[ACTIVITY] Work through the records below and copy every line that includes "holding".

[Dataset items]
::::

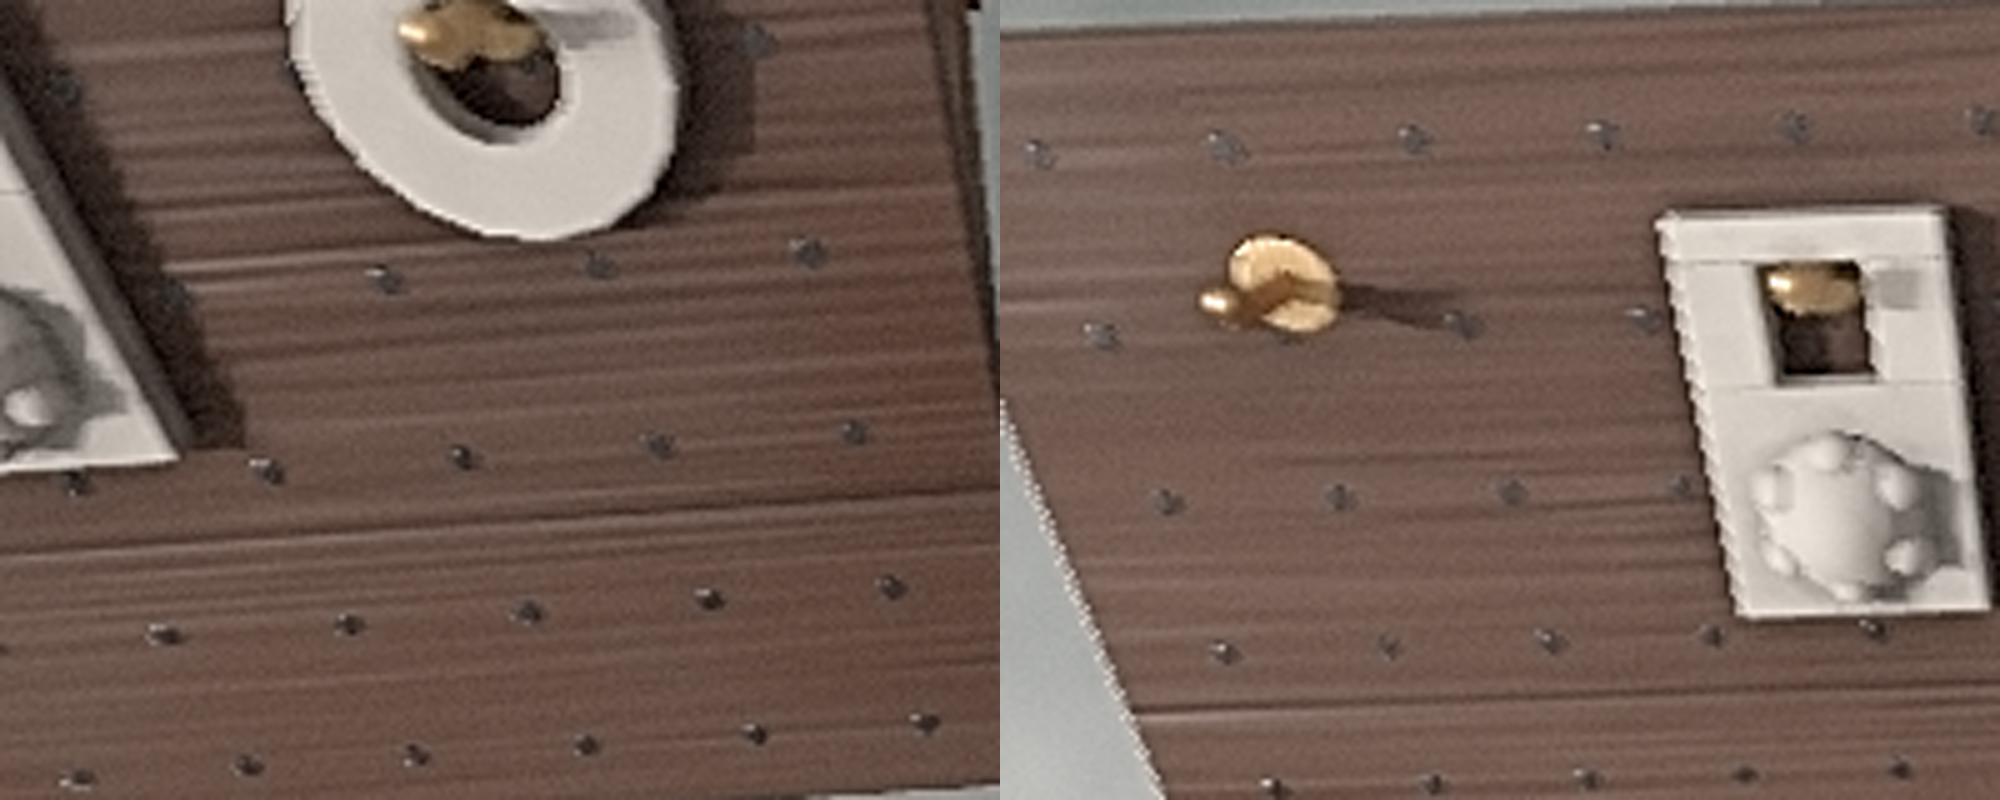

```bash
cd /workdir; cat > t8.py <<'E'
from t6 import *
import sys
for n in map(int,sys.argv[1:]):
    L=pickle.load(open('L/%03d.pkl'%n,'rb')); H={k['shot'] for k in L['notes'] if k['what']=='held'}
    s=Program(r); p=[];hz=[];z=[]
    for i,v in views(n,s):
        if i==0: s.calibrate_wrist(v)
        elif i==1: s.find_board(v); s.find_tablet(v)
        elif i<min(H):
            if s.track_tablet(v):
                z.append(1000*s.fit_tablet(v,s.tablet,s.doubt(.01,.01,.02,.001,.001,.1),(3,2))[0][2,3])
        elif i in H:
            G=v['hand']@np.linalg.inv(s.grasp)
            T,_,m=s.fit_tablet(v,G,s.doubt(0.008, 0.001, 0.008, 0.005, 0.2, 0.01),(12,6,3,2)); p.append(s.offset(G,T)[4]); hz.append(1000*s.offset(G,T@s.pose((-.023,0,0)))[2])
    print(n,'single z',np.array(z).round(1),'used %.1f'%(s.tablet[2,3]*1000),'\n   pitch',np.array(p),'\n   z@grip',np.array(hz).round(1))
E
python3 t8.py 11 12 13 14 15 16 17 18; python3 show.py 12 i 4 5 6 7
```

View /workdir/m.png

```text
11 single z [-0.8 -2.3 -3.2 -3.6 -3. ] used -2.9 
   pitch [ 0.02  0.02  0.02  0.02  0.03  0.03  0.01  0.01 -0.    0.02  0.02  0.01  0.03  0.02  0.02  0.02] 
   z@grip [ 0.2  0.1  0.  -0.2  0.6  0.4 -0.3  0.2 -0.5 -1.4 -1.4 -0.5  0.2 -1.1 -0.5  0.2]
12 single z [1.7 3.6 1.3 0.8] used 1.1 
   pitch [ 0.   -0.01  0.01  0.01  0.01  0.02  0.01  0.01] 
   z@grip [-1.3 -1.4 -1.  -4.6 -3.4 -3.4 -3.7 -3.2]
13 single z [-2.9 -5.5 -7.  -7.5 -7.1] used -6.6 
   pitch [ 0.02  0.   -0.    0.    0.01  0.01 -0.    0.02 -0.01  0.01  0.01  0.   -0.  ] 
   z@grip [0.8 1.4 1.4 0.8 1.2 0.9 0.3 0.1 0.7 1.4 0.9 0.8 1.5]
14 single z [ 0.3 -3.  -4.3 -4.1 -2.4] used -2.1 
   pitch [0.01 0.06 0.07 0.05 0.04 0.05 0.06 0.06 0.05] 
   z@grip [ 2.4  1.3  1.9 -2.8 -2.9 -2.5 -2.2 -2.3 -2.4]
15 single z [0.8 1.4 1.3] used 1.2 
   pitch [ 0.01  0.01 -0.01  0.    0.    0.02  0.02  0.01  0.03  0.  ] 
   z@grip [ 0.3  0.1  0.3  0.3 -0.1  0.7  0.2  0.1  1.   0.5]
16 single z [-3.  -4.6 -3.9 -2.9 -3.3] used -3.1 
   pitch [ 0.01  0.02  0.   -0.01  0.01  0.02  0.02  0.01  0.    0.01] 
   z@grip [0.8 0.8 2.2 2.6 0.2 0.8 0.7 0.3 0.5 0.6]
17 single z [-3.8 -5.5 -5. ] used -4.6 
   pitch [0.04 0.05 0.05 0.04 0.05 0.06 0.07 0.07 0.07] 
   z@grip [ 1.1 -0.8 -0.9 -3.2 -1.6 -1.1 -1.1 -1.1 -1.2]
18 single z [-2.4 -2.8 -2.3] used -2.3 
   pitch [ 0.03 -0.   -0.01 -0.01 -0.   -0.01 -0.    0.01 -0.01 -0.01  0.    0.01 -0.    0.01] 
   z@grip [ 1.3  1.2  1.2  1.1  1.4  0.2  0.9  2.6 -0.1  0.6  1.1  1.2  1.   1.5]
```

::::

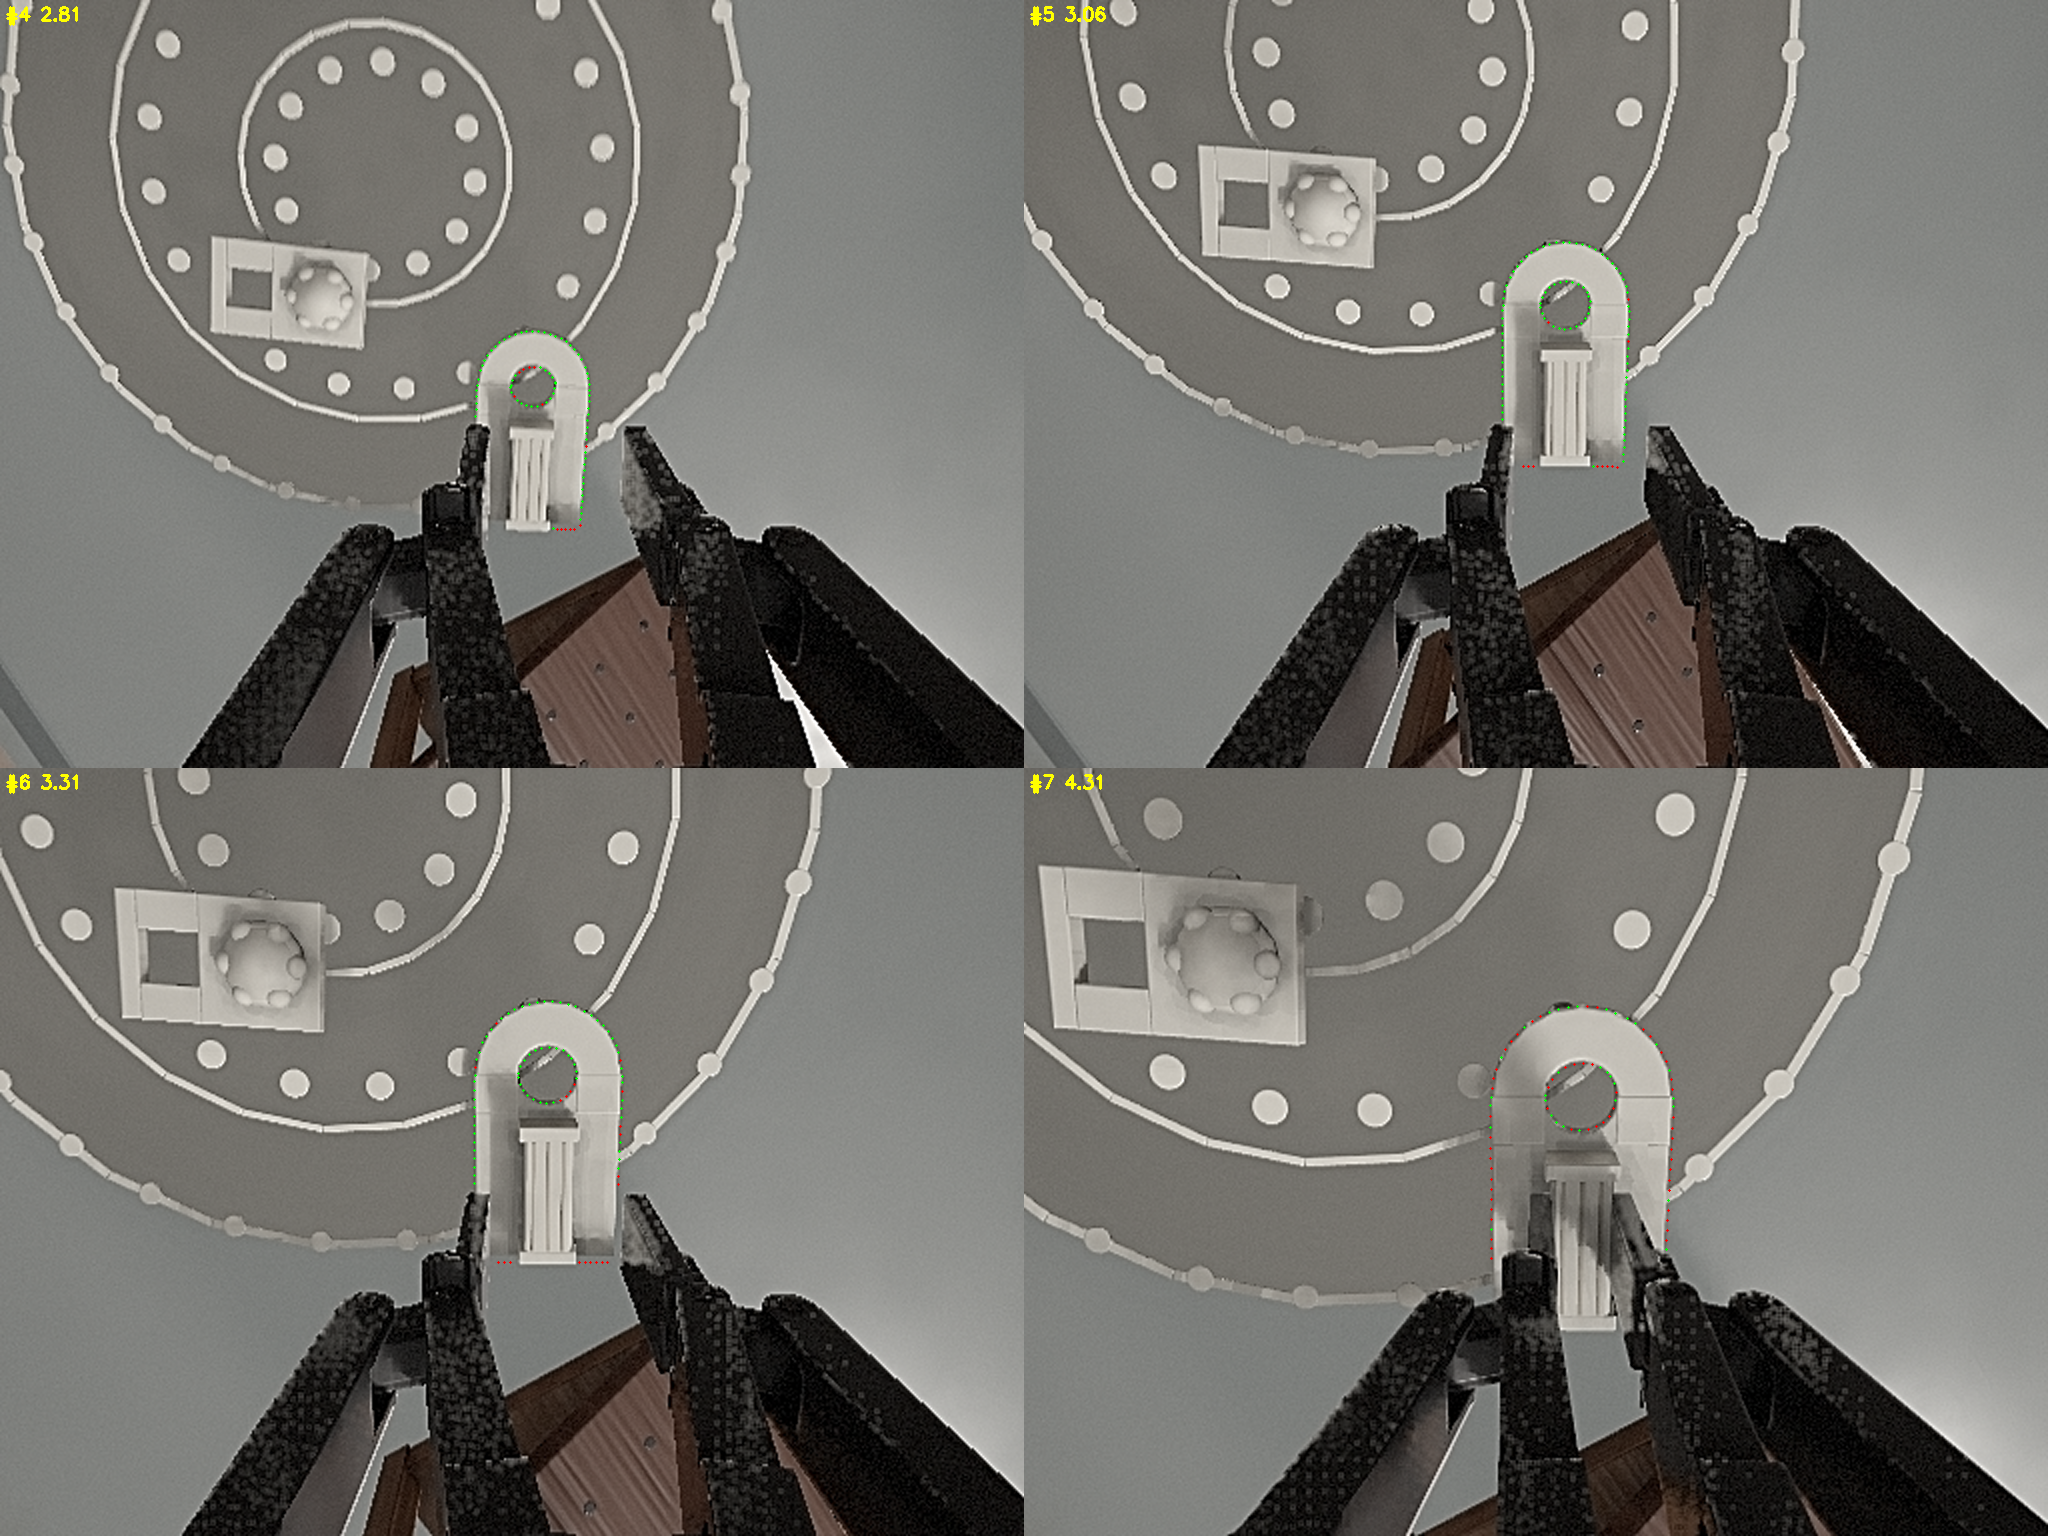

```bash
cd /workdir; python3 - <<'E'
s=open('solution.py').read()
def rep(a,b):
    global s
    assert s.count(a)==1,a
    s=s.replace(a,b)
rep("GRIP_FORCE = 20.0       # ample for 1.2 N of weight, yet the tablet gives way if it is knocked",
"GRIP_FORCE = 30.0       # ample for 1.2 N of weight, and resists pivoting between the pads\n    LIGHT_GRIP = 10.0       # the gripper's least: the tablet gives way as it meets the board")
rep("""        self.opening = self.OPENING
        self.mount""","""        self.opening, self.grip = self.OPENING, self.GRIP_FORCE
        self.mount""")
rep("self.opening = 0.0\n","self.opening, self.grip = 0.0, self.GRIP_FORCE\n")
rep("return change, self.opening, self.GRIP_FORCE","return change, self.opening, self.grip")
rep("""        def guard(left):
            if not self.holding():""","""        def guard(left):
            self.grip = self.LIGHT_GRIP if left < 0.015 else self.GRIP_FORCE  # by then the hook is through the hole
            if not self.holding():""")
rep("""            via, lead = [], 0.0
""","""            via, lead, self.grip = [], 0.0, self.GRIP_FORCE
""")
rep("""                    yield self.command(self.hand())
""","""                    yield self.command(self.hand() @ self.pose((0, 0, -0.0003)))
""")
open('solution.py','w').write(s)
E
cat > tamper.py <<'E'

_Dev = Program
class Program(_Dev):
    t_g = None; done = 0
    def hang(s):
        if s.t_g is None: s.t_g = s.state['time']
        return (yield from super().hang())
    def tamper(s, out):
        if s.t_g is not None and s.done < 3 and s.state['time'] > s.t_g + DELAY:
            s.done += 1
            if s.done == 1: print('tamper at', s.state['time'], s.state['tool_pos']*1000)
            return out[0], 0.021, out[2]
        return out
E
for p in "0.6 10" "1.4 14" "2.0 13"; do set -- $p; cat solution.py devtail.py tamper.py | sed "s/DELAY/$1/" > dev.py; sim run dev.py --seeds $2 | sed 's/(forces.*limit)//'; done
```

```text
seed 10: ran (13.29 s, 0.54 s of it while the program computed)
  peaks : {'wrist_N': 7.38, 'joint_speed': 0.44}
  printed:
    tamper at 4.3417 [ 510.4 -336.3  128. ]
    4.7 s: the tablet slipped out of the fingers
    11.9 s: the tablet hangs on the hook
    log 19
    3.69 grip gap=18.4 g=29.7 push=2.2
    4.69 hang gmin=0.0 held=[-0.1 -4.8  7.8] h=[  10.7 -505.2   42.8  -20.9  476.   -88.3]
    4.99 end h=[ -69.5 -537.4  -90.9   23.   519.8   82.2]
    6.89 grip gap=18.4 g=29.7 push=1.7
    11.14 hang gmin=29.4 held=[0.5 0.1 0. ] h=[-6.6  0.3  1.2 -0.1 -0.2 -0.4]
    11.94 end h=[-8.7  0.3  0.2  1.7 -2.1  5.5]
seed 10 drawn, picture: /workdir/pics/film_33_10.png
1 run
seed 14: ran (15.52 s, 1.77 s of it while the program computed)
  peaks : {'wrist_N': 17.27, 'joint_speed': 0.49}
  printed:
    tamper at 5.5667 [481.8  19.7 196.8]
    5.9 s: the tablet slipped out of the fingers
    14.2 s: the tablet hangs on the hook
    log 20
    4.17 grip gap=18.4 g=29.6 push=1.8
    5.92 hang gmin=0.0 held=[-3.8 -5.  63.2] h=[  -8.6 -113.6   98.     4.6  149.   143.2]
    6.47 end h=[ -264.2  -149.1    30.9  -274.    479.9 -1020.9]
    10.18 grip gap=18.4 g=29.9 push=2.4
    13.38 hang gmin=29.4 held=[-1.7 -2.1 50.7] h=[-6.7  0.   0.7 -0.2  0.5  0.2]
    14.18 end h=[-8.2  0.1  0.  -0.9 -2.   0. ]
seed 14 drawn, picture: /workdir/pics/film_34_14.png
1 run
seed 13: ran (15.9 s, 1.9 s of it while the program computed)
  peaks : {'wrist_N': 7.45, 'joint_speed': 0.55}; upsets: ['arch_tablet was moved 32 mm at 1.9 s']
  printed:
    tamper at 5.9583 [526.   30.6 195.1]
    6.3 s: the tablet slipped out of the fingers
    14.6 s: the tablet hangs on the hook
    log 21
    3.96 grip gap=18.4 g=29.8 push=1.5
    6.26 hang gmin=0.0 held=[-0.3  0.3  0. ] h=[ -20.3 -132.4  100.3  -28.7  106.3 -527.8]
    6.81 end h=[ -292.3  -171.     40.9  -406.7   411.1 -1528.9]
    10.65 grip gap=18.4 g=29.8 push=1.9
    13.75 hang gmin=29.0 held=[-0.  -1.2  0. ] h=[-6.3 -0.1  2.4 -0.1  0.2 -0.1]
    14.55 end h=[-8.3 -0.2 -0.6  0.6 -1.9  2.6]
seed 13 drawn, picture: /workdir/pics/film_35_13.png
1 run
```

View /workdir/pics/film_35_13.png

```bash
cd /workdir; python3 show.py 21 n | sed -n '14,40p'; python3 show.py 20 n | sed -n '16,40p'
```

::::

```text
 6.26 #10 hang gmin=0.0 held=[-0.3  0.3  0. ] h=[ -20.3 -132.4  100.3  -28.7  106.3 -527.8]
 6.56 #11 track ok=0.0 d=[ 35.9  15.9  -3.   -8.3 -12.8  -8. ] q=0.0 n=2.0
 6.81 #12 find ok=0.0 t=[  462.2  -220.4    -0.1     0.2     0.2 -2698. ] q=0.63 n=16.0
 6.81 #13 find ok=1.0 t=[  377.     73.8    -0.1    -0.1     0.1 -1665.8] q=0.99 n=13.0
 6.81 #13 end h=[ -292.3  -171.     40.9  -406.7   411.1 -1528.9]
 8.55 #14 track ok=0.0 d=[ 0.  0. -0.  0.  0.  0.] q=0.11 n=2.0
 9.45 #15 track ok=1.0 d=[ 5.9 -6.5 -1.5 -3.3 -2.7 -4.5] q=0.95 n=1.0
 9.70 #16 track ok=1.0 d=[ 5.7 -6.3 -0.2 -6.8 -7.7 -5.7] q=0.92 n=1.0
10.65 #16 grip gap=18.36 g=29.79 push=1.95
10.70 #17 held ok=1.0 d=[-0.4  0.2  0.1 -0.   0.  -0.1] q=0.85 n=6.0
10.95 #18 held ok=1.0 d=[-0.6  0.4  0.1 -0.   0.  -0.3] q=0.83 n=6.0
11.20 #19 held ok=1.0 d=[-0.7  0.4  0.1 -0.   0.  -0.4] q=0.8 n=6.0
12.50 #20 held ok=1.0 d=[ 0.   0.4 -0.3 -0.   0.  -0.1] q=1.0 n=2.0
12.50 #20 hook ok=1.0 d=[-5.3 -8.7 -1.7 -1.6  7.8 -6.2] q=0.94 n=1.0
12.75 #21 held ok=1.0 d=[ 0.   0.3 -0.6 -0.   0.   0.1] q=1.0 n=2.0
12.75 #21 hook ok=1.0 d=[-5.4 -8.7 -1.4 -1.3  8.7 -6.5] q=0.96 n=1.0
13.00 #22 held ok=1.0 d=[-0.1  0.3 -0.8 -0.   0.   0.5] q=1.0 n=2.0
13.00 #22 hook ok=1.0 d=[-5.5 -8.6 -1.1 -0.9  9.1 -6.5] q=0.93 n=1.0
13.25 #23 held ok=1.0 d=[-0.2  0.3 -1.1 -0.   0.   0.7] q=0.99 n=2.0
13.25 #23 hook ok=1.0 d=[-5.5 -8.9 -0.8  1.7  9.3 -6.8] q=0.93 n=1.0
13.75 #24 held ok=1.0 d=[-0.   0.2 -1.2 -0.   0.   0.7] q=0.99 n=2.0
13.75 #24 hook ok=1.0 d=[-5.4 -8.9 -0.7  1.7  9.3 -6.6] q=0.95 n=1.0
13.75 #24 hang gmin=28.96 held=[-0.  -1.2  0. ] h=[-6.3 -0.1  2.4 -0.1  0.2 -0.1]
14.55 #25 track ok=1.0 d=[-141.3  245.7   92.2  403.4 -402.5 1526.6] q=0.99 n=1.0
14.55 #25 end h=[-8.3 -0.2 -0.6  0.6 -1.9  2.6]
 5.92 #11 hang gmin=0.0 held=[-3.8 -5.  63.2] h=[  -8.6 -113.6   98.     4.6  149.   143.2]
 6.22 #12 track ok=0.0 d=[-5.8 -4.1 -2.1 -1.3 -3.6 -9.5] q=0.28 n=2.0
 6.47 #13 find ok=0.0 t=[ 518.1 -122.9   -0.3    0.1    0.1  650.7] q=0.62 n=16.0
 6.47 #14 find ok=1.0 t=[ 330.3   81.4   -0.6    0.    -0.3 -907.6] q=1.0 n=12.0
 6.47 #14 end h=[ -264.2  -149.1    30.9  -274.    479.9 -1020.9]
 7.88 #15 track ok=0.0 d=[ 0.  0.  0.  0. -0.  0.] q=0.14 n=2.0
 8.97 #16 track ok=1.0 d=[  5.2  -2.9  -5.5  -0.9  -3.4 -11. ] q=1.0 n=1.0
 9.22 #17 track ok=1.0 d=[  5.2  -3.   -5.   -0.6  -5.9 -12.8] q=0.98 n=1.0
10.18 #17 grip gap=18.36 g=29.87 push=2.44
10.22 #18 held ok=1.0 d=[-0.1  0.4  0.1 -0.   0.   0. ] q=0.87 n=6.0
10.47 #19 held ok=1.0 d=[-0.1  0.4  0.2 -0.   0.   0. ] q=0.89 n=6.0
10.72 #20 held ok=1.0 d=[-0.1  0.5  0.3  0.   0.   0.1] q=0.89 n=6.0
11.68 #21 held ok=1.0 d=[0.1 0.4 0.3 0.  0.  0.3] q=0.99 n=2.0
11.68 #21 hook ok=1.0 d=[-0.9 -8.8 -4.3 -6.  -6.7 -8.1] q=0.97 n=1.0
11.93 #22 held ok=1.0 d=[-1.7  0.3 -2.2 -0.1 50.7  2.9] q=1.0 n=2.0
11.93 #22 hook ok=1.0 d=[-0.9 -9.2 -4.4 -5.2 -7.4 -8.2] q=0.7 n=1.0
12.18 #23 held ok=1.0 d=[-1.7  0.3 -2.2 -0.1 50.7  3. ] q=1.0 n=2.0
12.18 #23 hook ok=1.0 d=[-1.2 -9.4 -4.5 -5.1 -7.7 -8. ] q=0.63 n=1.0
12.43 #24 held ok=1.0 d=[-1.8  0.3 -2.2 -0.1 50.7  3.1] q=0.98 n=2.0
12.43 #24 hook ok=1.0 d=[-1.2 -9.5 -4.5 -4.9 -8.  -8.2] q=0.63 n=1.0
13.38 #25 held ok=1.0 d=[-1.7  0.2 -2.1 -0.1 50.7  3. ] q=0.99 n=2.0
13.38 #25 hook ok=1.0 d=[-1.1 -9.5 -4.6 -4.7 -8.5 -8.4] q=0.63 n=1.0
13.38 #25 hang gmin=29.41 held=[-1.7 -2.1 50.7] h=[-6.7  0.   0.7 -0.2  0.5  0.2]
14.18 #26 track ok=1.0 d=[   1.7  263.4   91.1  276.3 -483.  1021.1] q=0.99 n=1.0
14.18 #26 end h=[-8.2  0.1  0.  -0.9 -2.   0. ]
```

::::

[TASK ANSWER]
            if not self.holding():""","""        def guard(left):
            if not self.holding():""")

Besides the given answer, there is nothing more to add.